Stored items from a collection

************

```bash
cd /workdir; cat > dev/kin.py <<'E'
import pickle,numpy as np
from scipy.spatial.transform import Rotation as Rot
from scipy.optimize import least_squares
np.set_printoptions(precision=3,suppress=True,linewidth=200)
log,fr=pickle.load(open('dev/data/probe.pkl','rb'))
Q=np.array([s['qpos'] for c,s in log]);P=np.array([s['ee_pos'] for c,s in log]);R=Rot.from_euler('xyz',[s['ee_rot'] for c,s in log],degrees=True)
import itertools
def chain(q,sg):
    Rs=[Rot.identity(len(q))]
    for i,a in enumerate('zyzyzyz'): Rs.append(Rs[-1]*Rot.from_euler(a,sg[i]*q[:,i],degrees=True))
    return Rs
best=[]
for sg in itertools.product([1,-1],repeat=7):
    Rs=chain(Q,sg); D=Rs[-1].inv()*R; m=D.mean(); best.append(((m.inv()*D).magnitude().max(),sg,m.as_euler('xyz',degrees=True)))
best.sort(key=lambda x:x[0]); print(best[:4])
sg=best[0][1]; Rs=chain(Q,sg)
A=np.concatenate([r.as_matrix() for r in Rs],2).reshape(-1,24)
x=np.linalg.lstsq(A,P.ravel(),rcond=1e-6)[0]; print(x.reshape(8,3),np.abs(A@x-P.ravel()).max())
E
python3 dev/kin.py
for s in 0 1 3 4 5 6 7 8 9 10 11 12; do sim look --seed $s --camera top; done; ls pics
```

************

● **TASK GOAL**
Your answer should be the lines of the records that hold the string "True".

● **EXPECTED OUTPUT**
np.set_printoptions(precision=3,suppress=True,linewidth=200)
Q=np.array([s['qpos'] for c,s in log]);P=np.array([s['ee_pos'] for c,s in log]);R=Rot.from_euler('xyz',[s['ee_rot'] for c,s in log],degrees=True)
    for i,a in enumerate('zyzyzyz'): Rs.append(Rs[-1]*Rot.from_euler(a,sg[i]*q[:,i],degrees=True))
    Rs=chain(Q,sg); D=Rs[-1].inv()*R; m=D.mean(); best.append(((m.inv()*D).magnitude().max(),sg,m.as_euler('xyz',degrees=True)))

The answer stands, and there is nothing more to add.